Having reached 60, with alts at various points, I became able to give my refer-a-friend an instant level 60. Well, instant would be pointless: might as well create another alt myself and run through the newbie town, because that gets you to level 9 (with triple-xp) in less than an hour. Might as well save those granted levels for when they’re worth more.

So we made alts and quested our way to Goldshire. The next time we got together, he thought it would be fun to play those characters again, so we did most of the Goldshire quests. That, plus running to Westfall for the gryphon (plus some minor violence along the way), left us at level 14. Turning in any quest yielded multiple bars of xp.

That almost caught up to the first alt from whom I was going to start granting levels. That is the Mage, painfully leveled solo with the pitiful mana regen. His Mage reached about the same point in a coupe nights of easy grouping. He hasn’t even twinked this one, because it has not mattered: it goes too quickly, and who needs to farm more heirloom gear when level 60 is right around the corner?
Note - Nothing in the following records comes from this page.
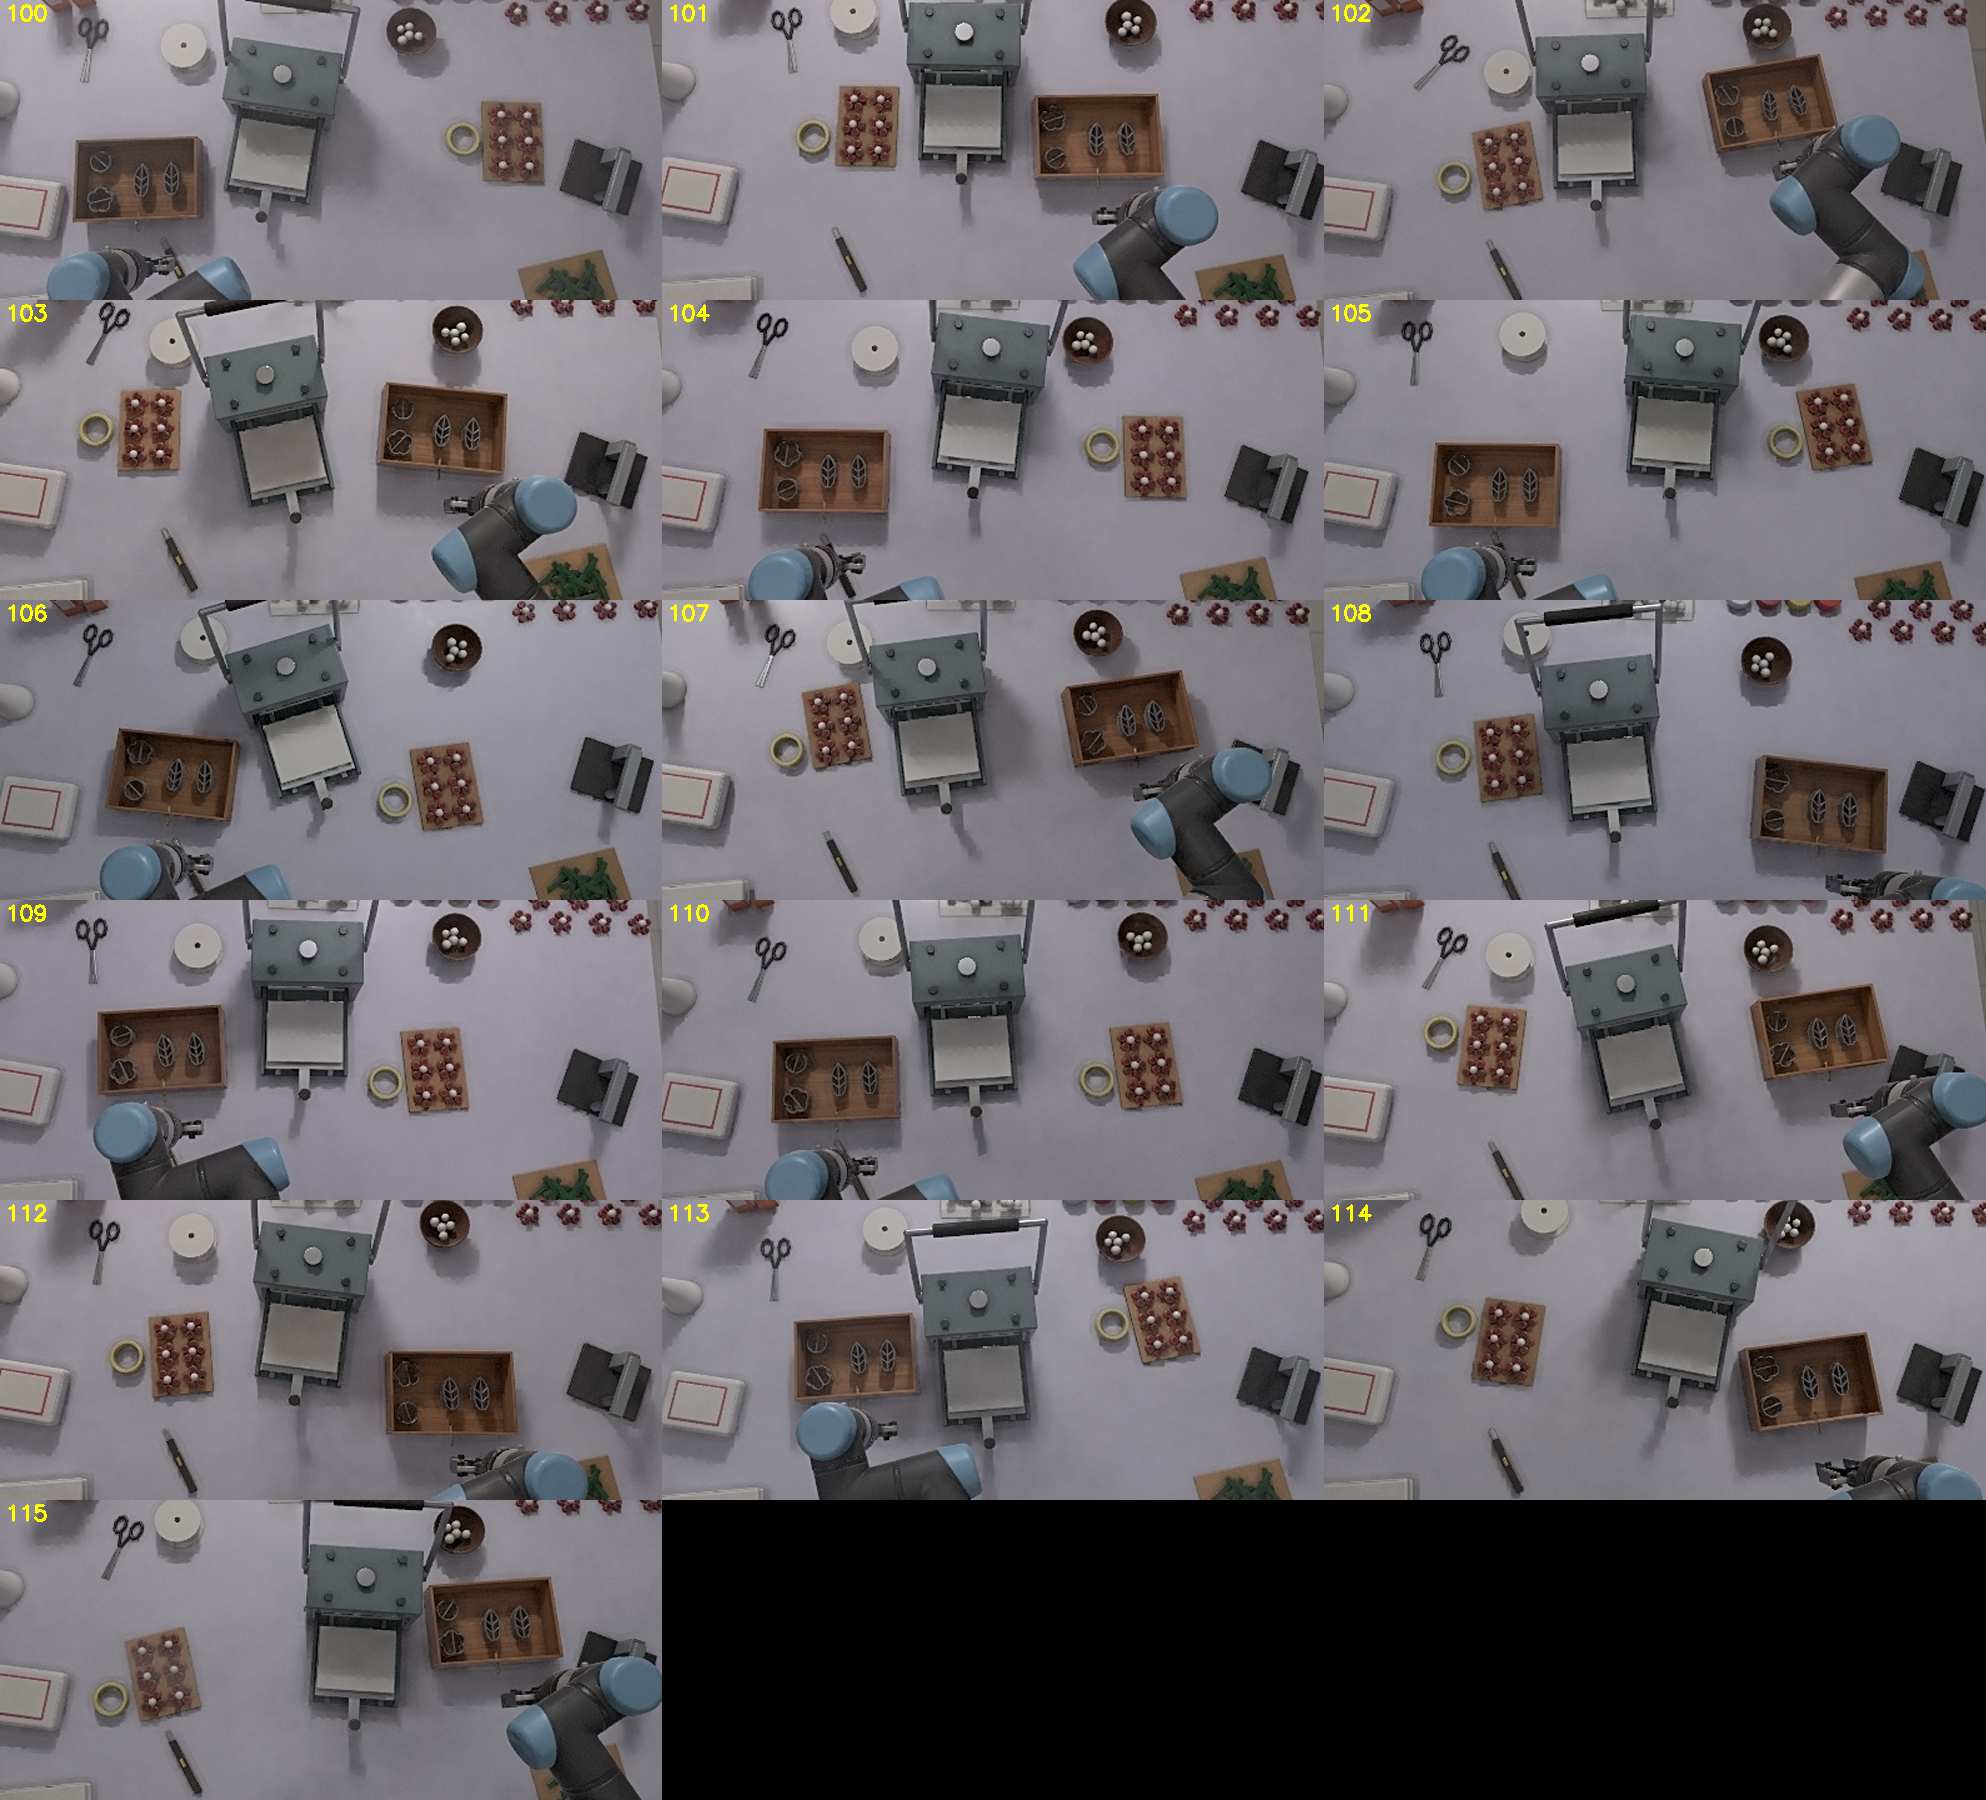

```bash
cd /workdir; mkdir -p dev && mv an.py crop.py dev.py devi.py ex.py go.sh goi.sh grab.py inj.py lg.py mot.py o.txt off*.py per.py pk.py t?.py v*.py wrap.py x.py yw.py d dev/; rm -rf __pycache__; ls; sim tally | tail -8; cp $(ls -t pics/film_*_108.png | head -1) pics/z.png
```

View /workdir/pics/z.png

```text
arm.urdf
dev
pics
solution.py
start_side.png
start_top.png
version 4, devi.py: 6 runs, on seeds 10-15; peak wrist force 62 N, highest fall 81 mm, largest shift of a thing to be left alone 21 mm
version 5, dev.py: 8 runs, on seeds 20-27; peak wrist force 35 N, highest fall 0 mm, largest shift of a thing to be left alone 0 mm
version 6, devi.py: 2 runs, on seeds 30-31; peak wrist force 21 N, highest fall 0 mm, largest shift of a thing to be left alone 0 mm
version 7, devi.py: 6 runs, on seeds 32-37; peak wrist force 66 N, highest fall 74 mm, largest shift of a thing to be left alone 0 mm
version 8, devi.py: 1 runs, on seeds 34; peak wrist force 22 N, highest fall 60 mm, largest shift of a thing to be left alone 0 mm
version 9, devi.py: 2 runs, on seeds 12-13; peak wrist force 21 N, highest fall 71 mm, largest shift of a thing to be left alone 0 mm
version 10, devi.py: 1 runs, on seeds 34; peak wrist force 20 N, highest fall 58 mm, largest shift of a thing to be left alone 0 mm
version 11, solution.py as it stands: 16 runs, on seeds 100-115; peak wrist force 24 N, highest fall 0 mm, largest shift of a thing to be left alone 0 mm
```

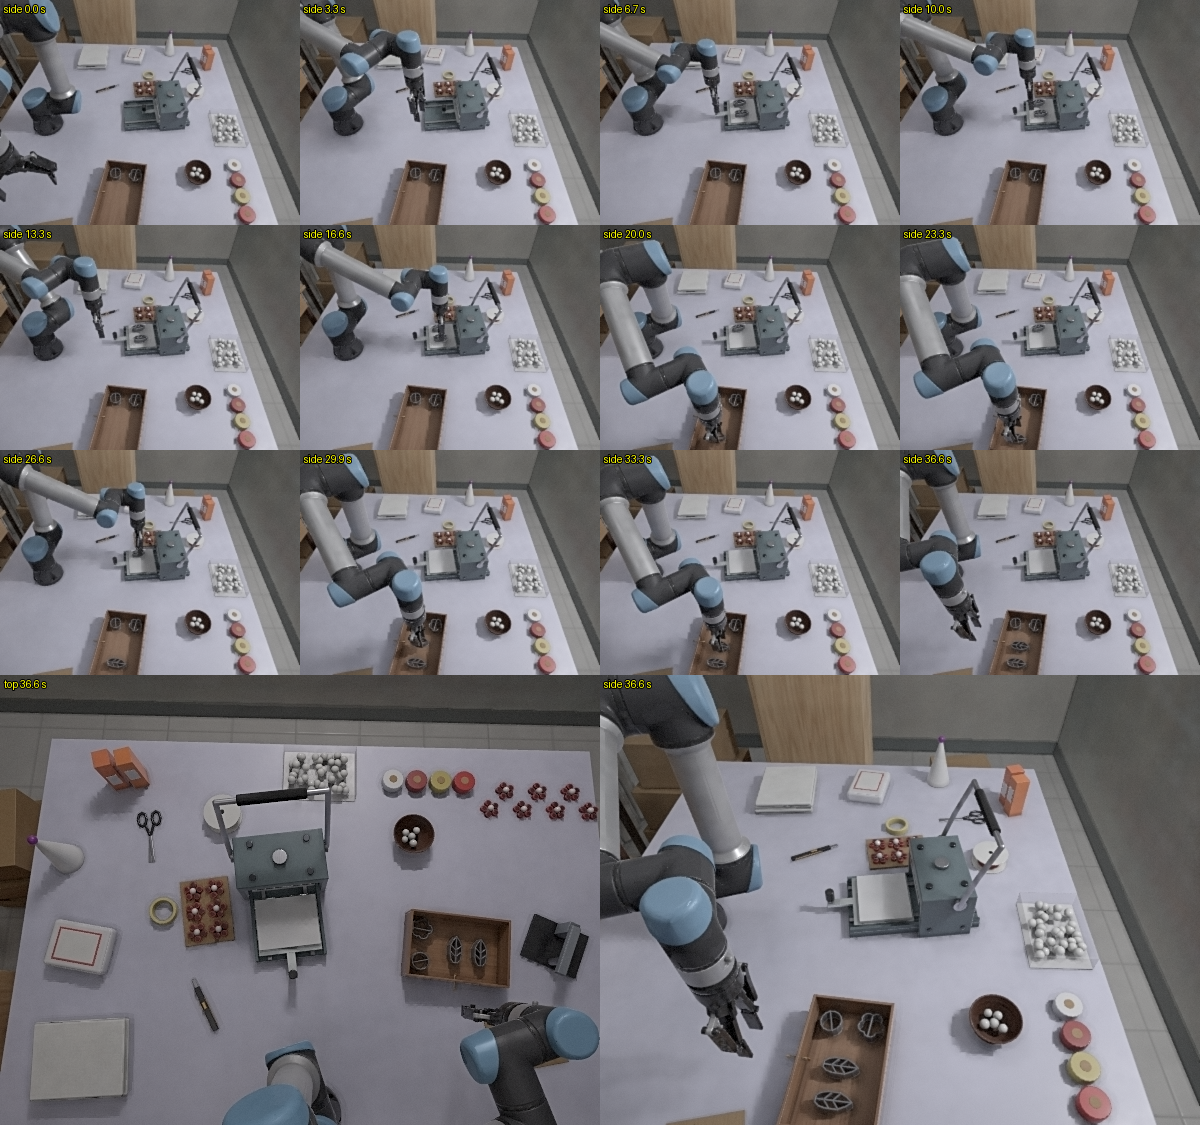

I like my shiny new level 14 Rogue. Woo! But it makes playing solo kind of pointless. I would be better off dual-boxing, putting a character of his on /follow, and getting more rewards for everything I do. Which I have done, when there was a level-relevant character available. If nothing else, summoning a friend to a quest hub for an effectively free level at quest turn-in is nice. But it does make playing without him seem like a waste of (2/3 of my) time.

: Zubon

Orders of Magnitude

The expansion packs have non-linear increases in power. This goes beyond the tyranny of levels: the numbers become so large that it is only the same game because of overlapping mechanics. It is not so much an expansion pack as a sequel that imports your achievements and some trophies.

I tagged along as 3 level 80 guildmates took out the 1.1 million hit point Ragnaros. A difficult raid for 40 level 60s becomes somewhat difficult content for 3 level 80s. I don’t think the Priest had any heals smaller than my hit point total. Current endgame characters are literally orders of magnitude above the original endgame. It makes everything that came before superfluous, like having an artillery squad plus one guy throwing rocks as hard as he can.

Mixing the two is silly in the other direction as well. If it were possible to hit an “aggro everything in the dungeon” button, level 80s could hit it and solo most of the original dungeons all at once. If a level skull attacks you, there is no point in even resisting someone who does 10 times your damage with 10 times your hit points. I am on a PvP server, so anyone capped and bored can cut off a [patrol * sight distance] chunk of a contested zone at will. (Relatedly, although in WoW you also get a giant hammer while the kids get sticks.)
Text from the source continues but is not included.